16 juin 2014 1 16 /06 /juin /2014 18:45

VallsSamedi dernier, notre nouveau Premier Ministre Manuel Valls a sévèrement mis en garde les socialistes lors du conseil national du PS sur les risques auxquels étaient confrontés la gauche et le pays : « La gauche peut mourir », « Elle n'a jamais été aussi faible dans l'histoire de la Vème République »,« Notre pays peut se défaire et se donner à Marine Le Pen ». Si toute la gauche peut s'accorder sur ces constats et ces risques, les divergences avec le diagnostic de leurs causes et les remèdes à lui apporter atteignent aujourd'hui un stade critique.

J'apporterai néanmoins un petit bémol à l'opération de communication politique du Premier Ministre en direction des militants socialistes : les européennes de 2014 – extrêmement graves – ne sont pas la pire des élections pour les forces de gauche depuis 1958. Le plus mauvais score de la gauche, coupable de n'avoir rien compris à Mai-68, ce sont les présidentielles de 1969 avec 32,22 % des suffrages exprimés. Par ailleurs, d'autres élections avec un plus fort taux de participation ont confronté la gauche à ses incohérences : les législatives de 1993 avec 38,63 % et plus encore les présidentielles de 2007 avec 36,44 %, notre candidate de l'époque particulièrement soutenue par le Premier Ministre d'aujourd'hui, nous promettant « d'autres victoires ». À la suite de chacune d'entre elles, le Parti Socialiste – sans aller à chaque fois jusqu'à la refondation de 1969-1971 – avait décidé de se ressourcer en réorientant son projet à gauche.

141051477La gravité de la situation de la gauche en 2014, c'est que la gauche, et plus particulièrement le Parti Socialiste qui en est encore la principale force, vient d'essuyer deux graves défaites consécutives et sans appel. Aux municipales, l'électorat de gauche – et notamment l'électorat socialiste (celui de François Hollande au premier tour) – a ostensiblement boudé les urnes, mettant en échec de nombreuses équipes municipales socialistes et ramenant le nombre de communes de plus 9 000 habitants dirigées par la gauche (toutes sensibilités confondues) au niveau de 1971, alors même que les sondages indiquaient à peine quelques semaines auparavant la popularité maintenue des maires de gauche. Aux élections européennes, le trait s'est amplifié aboutissant au plus bas score historique du PS, les électeurs socialistes déçus qui en 2009 avaient voté Europe Écologie désertant cette fois-ci le scrutin, le Front de Gauche ne tirant aucun profit des déconvenues socialistes et écologistes.
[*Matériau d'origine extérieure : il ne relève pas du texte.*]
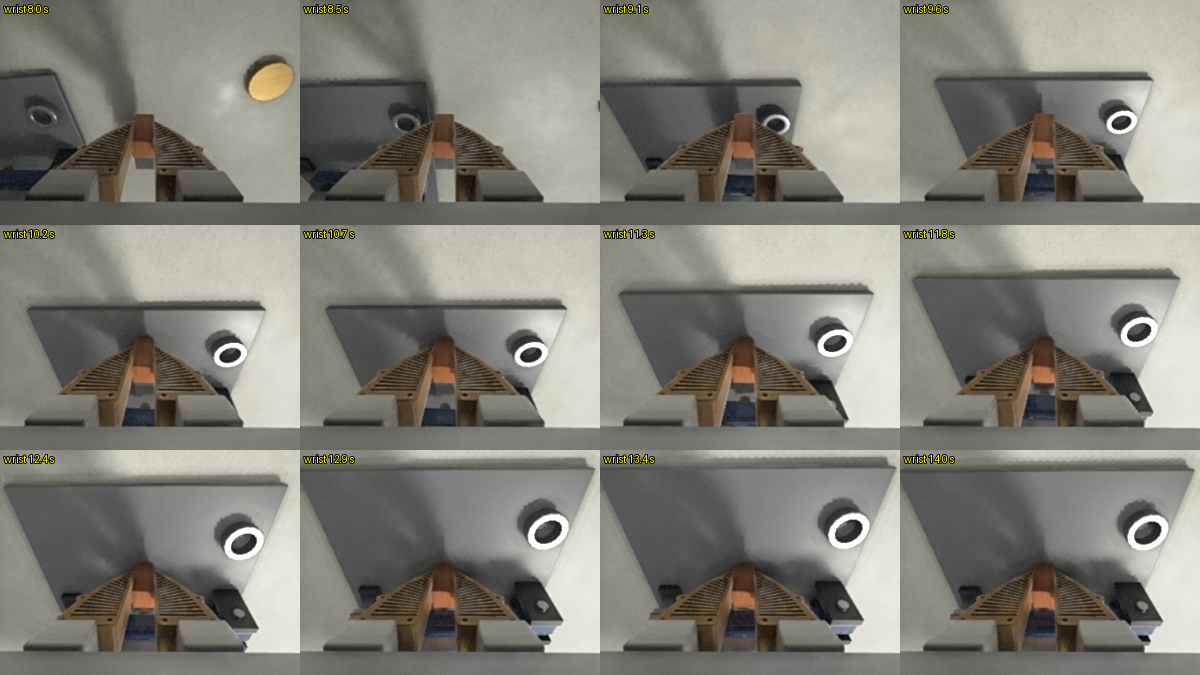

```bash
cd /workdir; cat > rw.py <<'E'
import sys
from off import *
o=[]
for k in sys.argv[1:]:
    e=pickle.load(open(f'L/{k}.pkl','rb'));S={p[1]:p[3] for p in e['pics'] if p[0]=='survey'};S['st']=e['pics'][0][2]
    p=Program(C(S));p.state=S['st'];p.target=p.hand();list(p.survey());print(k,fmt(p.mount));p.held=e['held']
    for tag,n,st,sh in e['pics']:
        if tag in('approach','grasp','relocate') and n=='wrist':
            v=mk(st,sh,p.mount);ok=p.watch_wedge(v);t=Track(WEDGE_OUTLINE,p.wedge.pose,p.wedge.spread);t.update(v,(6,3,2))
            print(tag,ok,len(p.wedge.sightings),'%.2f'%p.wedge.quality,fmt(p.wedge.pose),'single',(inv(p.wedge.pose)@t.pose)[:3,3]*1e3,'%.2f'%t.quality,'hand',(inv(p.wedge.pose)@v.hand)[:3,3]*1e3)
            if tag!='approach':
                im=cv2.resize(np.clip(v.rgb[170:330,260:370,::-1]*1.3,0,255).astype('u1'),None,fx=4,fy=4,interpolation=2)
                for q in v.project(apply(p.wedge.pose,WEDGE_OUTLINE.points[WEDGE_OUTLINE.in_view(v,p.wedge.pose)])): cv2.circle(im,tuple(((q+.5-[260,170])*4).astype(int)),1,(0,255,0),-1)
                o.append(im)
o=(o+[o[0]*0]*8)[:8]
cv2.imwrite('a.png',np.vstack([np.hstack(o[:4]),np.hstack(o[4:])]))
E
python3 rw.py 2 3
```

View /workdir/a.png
Dans le Nord et le Nord-Est de la France, des électeurs socialistes ont franchi le cap en votant directement pour l'extrême droite (Vous pourrez retrouver ici des analyses détaillées des scrutins municipaux et européens, déjà mises en ligne sur ce blog).

L'explication donnée par l'exécutif et ses principaux soutiens est non seulement insuffisante mais inexacte pour décrypter ces déroutes et justifier les choix qui ont été opérés après coup : les résultats de mars et de mai 2014 seraient la conséquence d'une accumulation de situations locales et du temps (trop long) que mettraient les réformes engagées à donner des résultats. Il conviendrait donc d'accélérer la mise en œuvre de la politique choisie.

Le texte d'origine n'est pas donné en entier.